Meninggalnya mahasiswa UGM belum lama ini yang menjadi korban dari aksi klitih para remaja anggota geng sekolah kian memprihatinkan. Aksi para pelaku kekerasan yang masih di bawah umur bukan lagi dikategorikan bentuk kenakalan remaja, namun bukan pula sebagai pelaku tindak kriminal karena mereka adalah korban dari indoktrinasi geng sekolah serta kurangnya perhatian orang tua dan sekolah terhadap masa tumbuh kembang anak-anak dari remaja ke dewasa.
Hal itu mengemuka dalam seminar ‘Membongkar Akar dan Mencari Solusi Masalah Klitih, Kamis (12/7), di Gedung Soegondo Fakultas Ilmu Budaya (FIB) UGM. Seminar yang dilaksanakan oleh unit Pengabdian kepada Masyarakat FIB UGM ini menghadirkan empat pembicara, yakni Bagian Psikologi Polda DIY, AKP Muhtar Efendi, S.Psi, M.Psi., Sosiolog UGM, Drs. Suprapto, Su., Dosen Psikologi UGM, Dr. Arum Febriani dan dosen sejarah FIB UGM, Julianto Ibrahim.

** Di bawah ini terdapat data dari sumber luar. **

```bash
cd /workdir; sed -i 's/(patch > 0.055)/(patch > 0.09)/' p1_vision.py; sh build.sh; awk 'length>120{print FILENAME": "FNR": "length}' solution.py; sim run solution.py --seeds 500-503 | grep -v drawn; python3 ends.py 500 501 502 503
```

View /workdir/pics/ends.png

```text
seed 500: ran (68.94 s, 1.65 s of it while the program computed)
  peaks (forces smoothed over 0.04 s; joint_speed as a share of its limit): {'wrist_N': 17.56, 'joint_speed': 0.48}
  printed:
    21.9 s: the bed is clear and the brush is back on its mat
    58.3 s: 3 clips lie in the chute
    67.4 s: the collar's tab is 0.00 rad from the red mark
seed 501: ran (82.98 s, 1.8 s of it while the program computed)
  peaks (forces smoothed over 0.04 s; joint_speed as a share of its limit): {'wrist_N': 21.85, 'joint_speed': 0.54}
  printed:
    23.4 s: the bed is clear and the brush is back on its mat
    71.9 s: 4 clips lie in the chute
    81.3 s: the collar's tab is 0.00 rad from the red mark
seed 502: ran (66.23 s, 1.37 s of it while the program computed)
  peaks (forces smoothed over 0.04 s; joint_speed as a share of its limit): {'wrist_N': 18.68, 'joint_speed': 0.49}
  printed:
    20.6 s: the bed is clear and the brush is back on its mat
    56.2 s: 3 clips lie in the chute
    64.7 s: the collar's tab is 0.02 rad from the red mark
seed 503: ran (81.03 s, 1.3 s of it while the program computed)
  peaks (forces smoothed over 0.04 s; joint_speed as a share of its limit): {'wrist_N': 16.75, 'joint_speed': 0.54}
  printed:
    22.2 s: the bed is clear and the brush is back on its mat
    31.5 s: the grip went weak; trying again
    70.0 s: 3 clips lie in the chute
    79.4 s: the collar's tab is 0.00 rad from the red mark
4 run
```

Muhtar Efendi menyebutkan rata-rata pelaku klitih yang ditangkap oleh Polda DIY berusia di bawah umur 17 tahun. Menurutnya, para pimpinan geng aksi klitih ini mengerti bahwa anak di bawah umur tidak bisa dipidanakan. “Anggota geng yang sudah berusia 17 tahun, hanya berada di belakang layar,” kata Muhtar saat memaparkan hasil penyidikan terhadap pelaku klitih di Yogyakarta.
Umumnya, para pelaku aksi klitih ini berasal dari anggota geng sekolah SMA. Hampir setiap sekolah SMA memiliki geng yang visi misinya melakukan aksi kekerasan atau bahkan membunuh anak laki-laki dari siswa sekolah lain. “Tapi biasanya setiap sekolah mengingkari ada geng di sekolahnya karena kita tahu aktivitas geng ini mirip gerakan bawah tanah,” imbuhnya.
Dari hasil investigasinya terhadap beberapa anggota geng sekolah yang sudah ditangkap, ia menyebutkan geng pelaku klitih paling banyak ada di Kota Yogyakarta sebanyak 35 geng, selanjutnya 15 geng klitih di Sleman, 16 geng di Bantul, 4 di Kulonprogo dan satu geng dari satu sekolah di Gunungkidul.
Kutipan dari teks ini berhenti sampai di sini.